In the US, we are still waiting for Congress to design and pass an emergency package during the “lame duck” session. We don’t think the Republican “red line” at USD 500bn (2.5% of GDP) – which is probably only an initial negotiating position and may have been eased by Secretary Mnuchin’s decision to “free up” some government money by terminating guarantees to little-used Fed facilities - would not constrain that much a decent emergency package. In our computations, assuming no further “covid wave” after the current one,  extending the federal unemployment benefit schemes into the whole of 2021 would cost about USD200bn. Offsetting the estimated loss in states and municipalities’ tax receipts over 2020 and 2021 – which could force an ill-timed fiscal tightening given the prevalence of “balanced budget” rules in a lot of these entities – would cost about USD320bm. True, a more ambitious medium-term programme to spur innovation would be welcome, but it could wait. We suspect that it is not so much the quantum which is blocking the negotiations but the allocation across “red” and “blue” states.

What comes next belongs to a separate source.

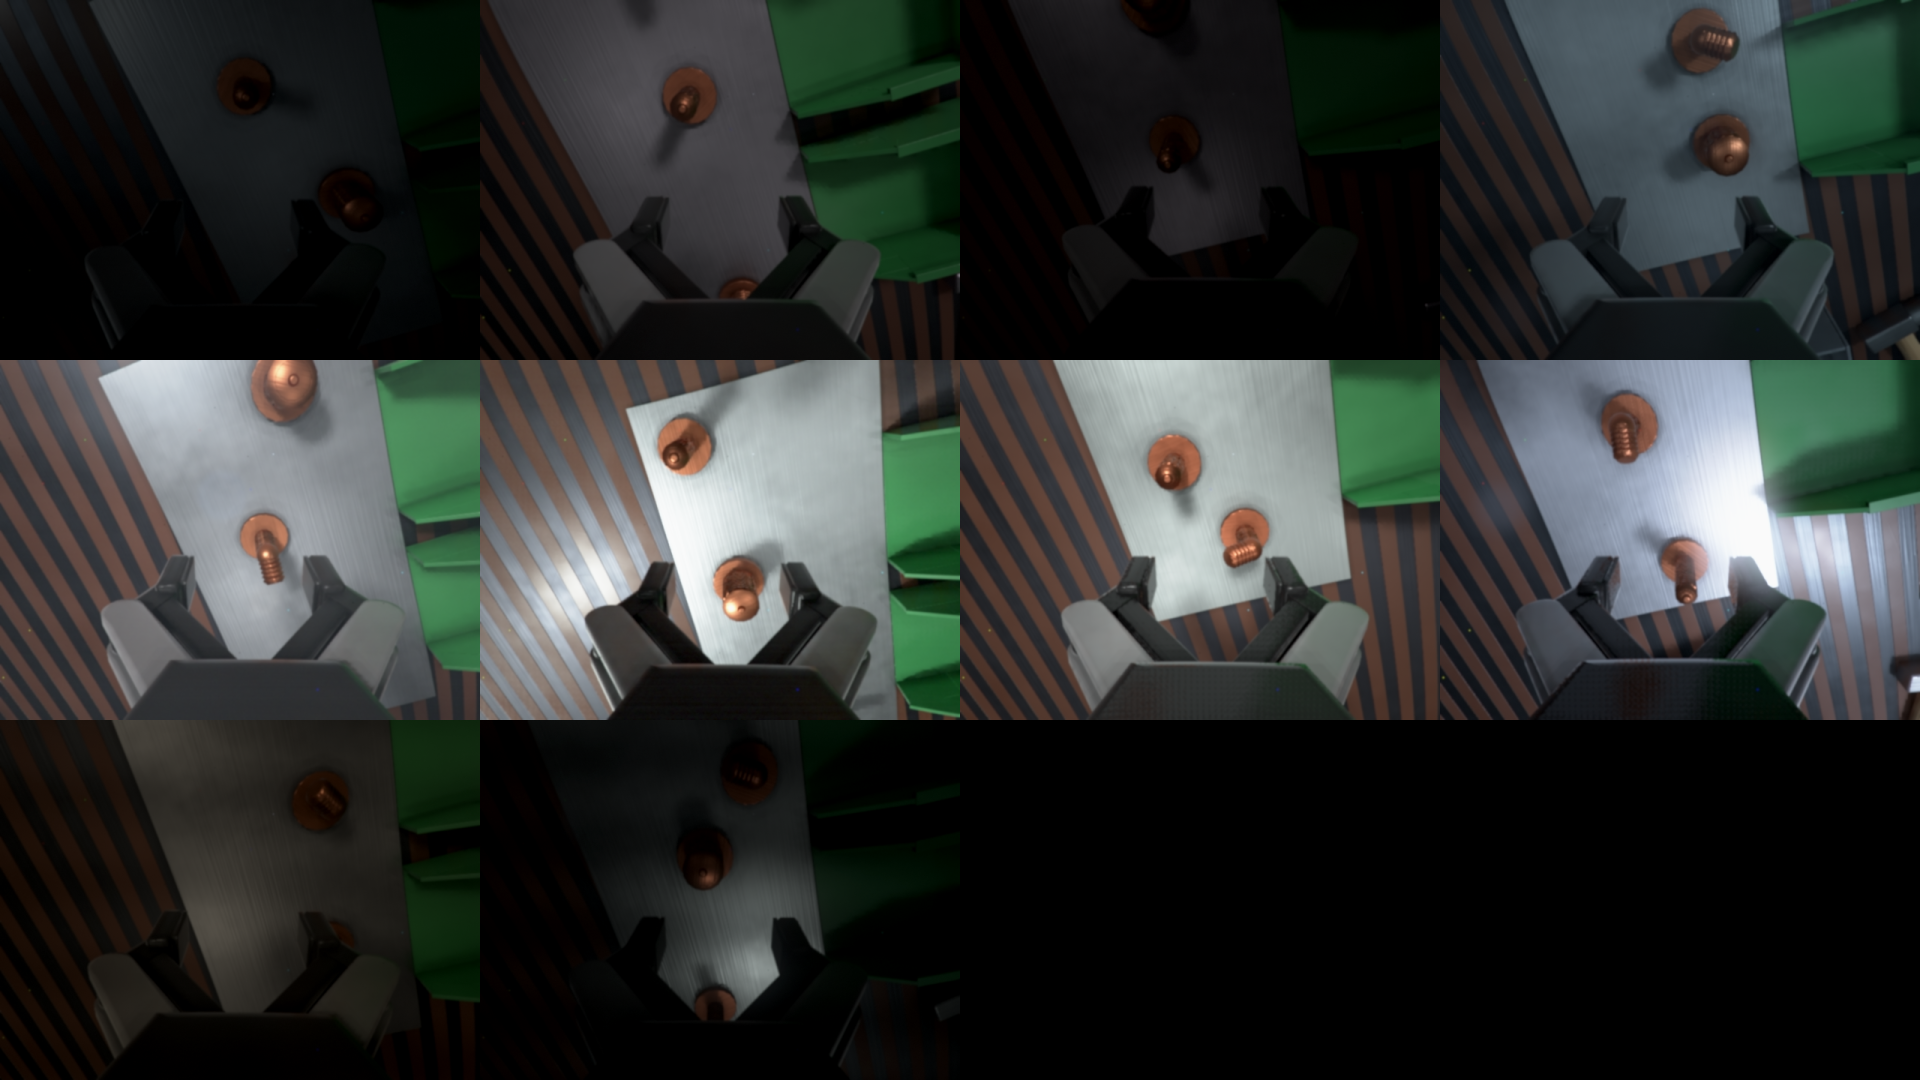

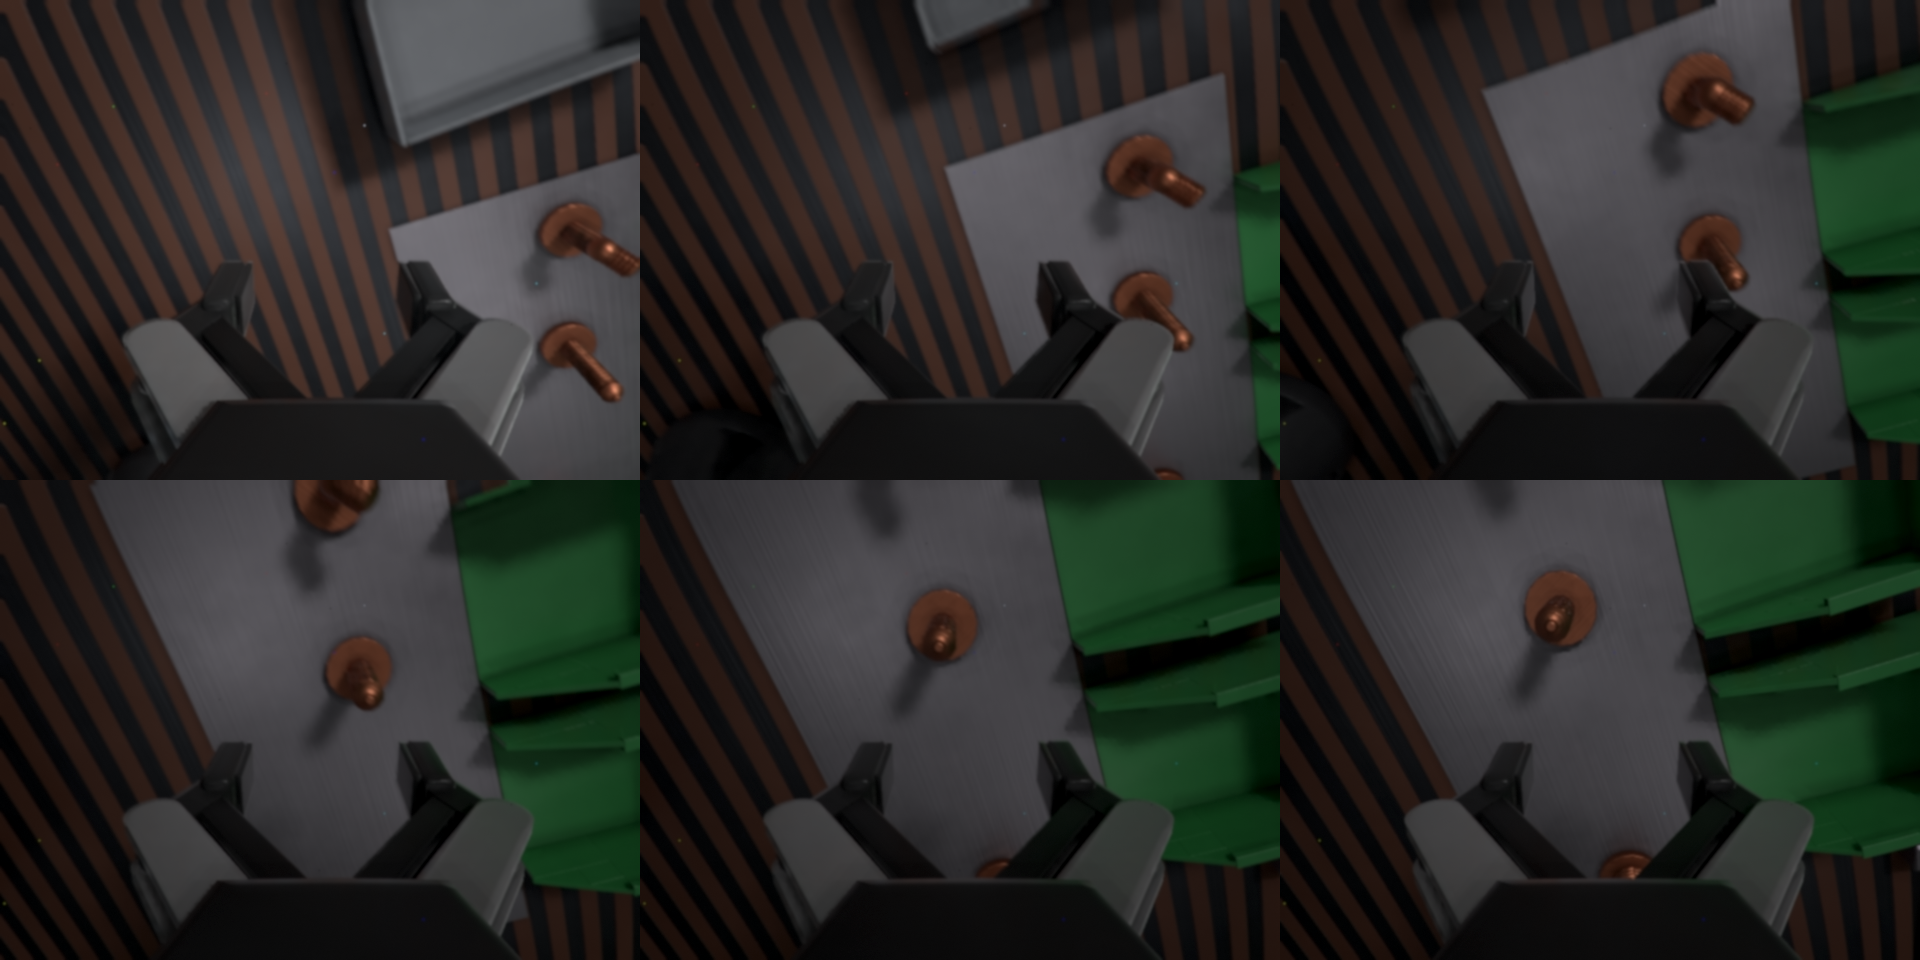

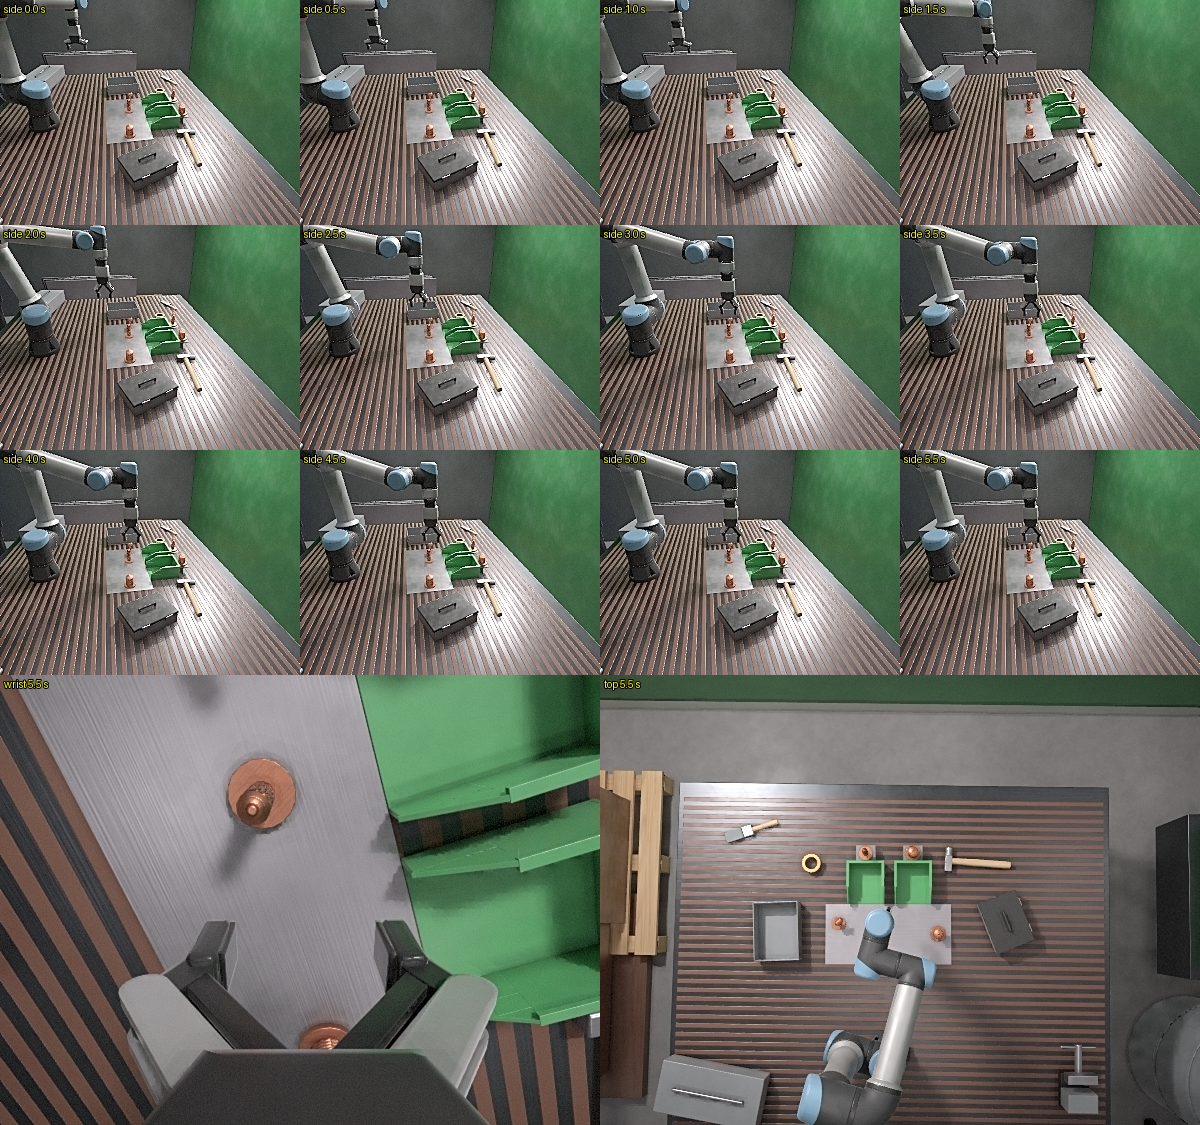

Meanwhile, the EU’s Next Generation plan is again bogged down in the intricacies of the European institutional process. In fact, given the depth of the political implications of this package for the very nature of the EU project, we think that six months from first design as a Franco-German proposal to legislative (near) conclusion is short.  Ultimately, the resolution of the current “Hungary/Poland vs everyone else” standoff may depend on a pure “pain balance”. Even if circumventing a veto against the EU’s multi annual financial framework would be complex for the other Europeans, it is possible, while the economic – and probably geopolitical – pain for the two Eastern countries would be significant. For this reason, we remain constructive.